The only reason I am acquainted with the case of Thomas Henry Orrock and its link to 'A Study in Scarlet' is because he's my 2nd cousin, seven times (I think) removed: he is my GGGG-grandfather's nephew. Apart from being the family's bad 'un, for a few years in the late 1880s he also had the rather dubious distinction of having his waxwork featured in Madame Tussaud's Chamber of Horrors as "The Dalston Murderer". Madame Tussaud's, like Holmes of course, had their address in Baker Street, London.
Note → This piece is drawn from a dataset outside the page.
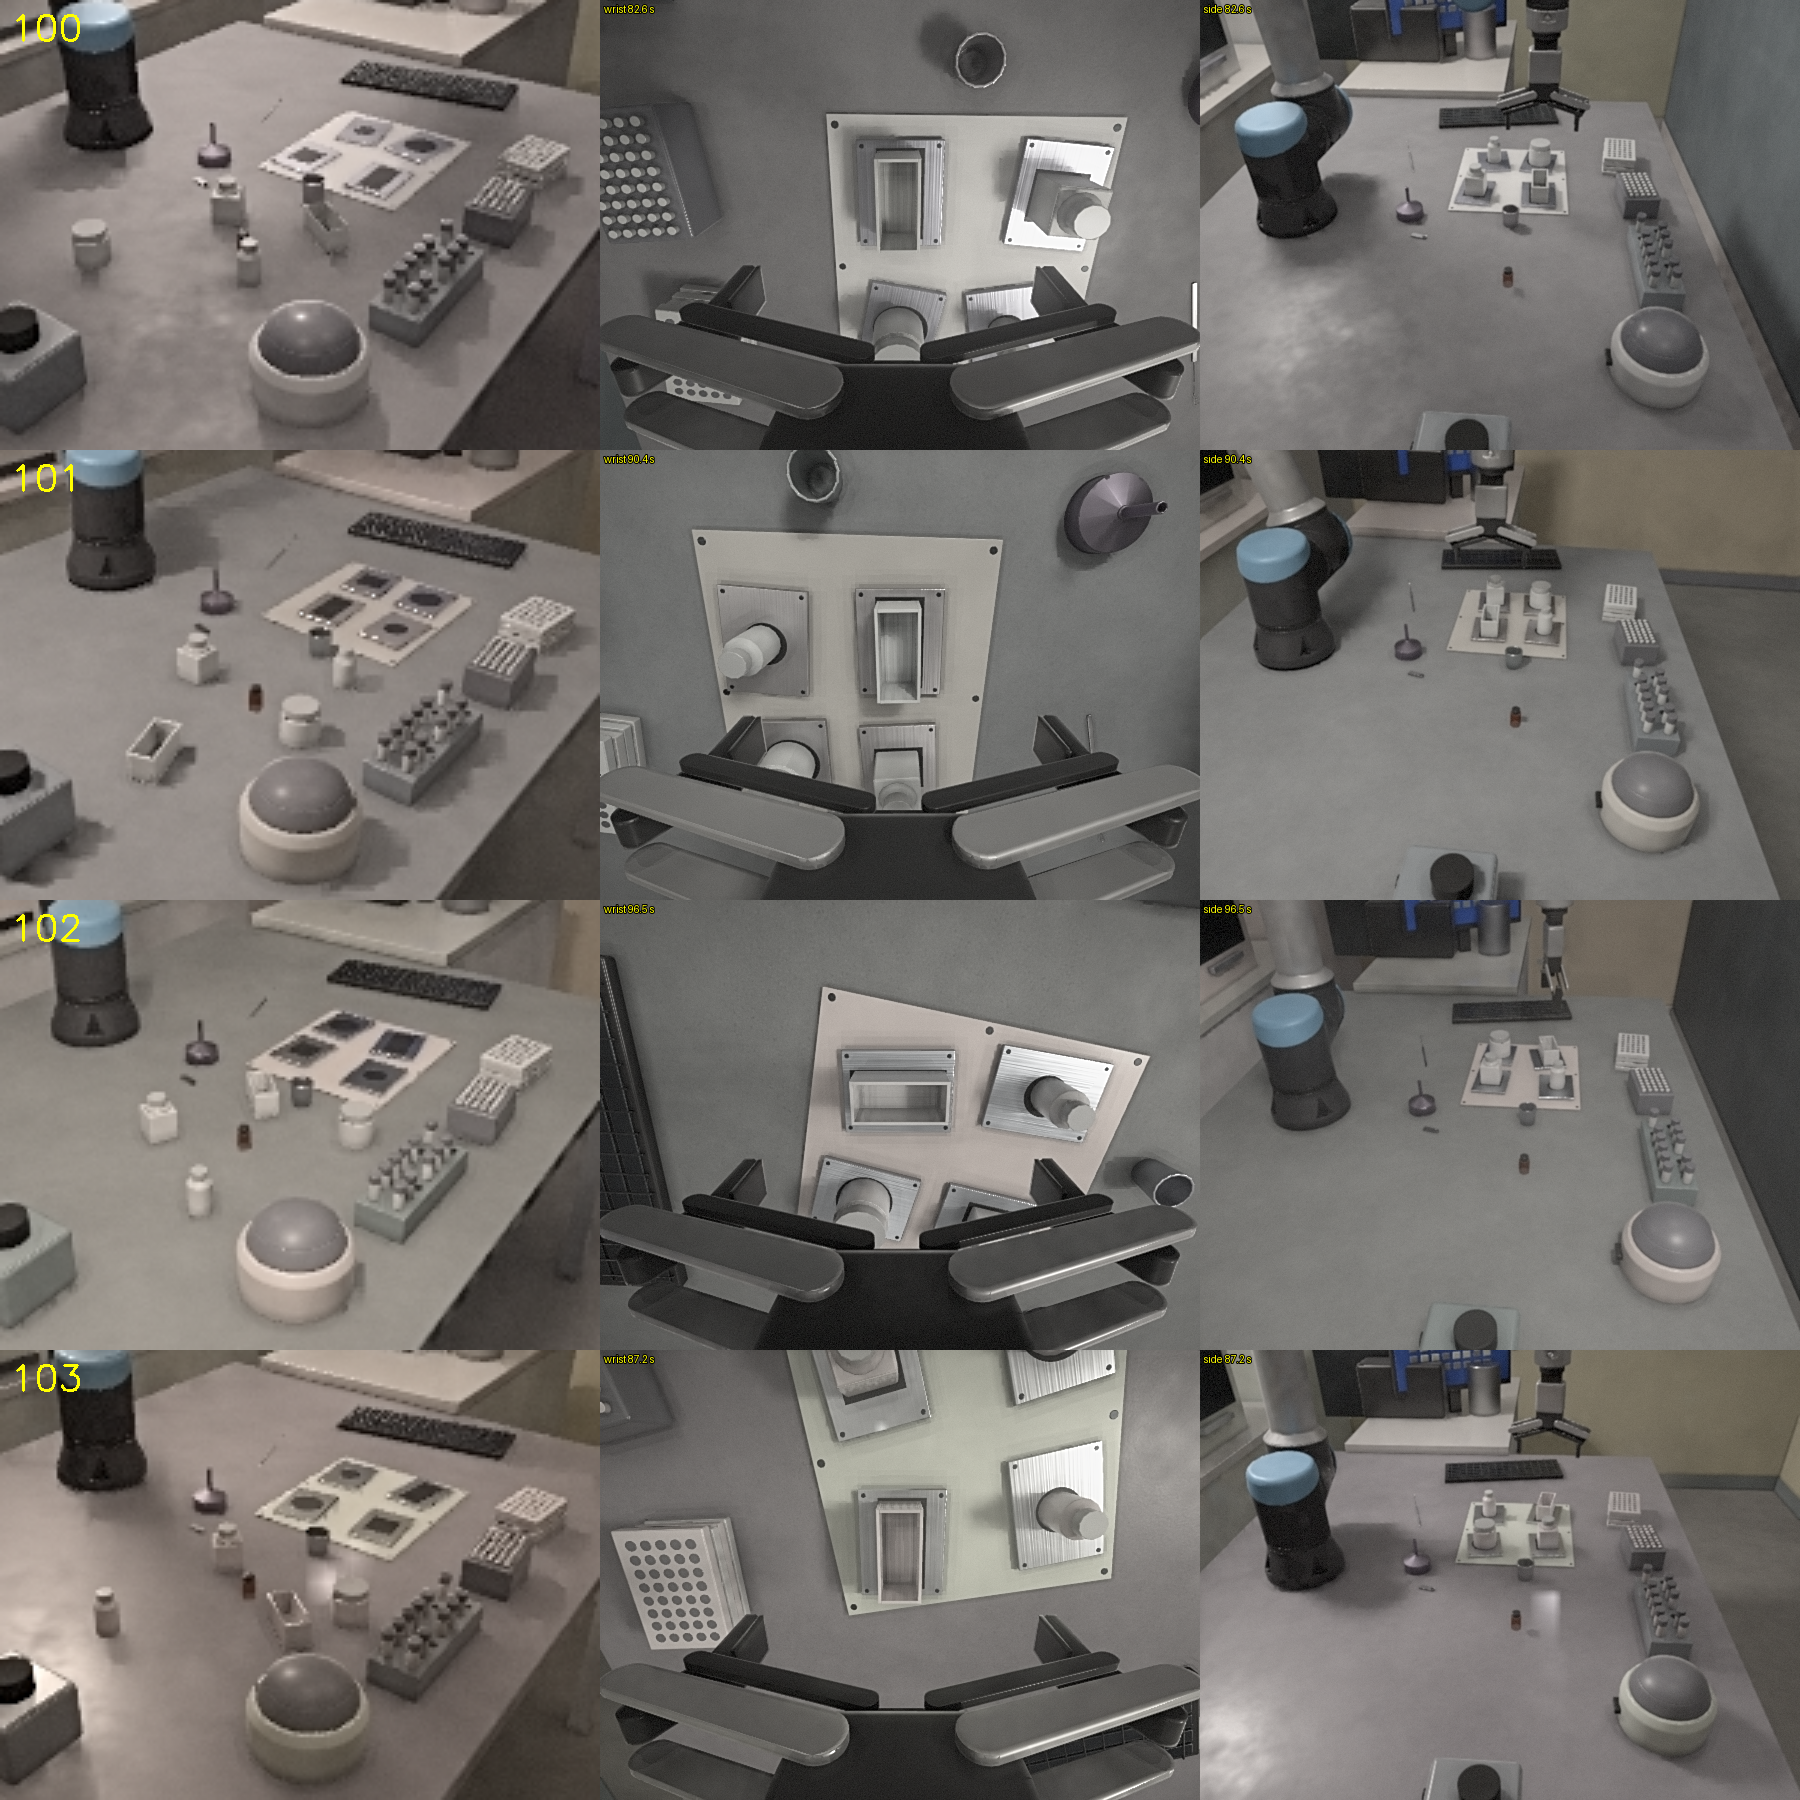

But if anyone is interested in this or similar cases, perhaps concerning your own 'black sheep in the family', or just because you want to know how police investigations and trials were conducted in the late 19th century at around Sherlock Holmes' time - when logical, scientific, analytical, forensic investigations really started to become the norm - all such court details are available on-line through the trial records of the Old Bailey (and other criminal courts). Newspapers of the time are also readily available on-line, although be aware that the papers, then as now, were often more interested in sensationalising the gory details and airing the juicy background stories, than in getting the basic facts correct.
Anyway I wonder what other real criminal cases Arthur Conan Doyle might have alluded to in his Sherlock Holmes stories.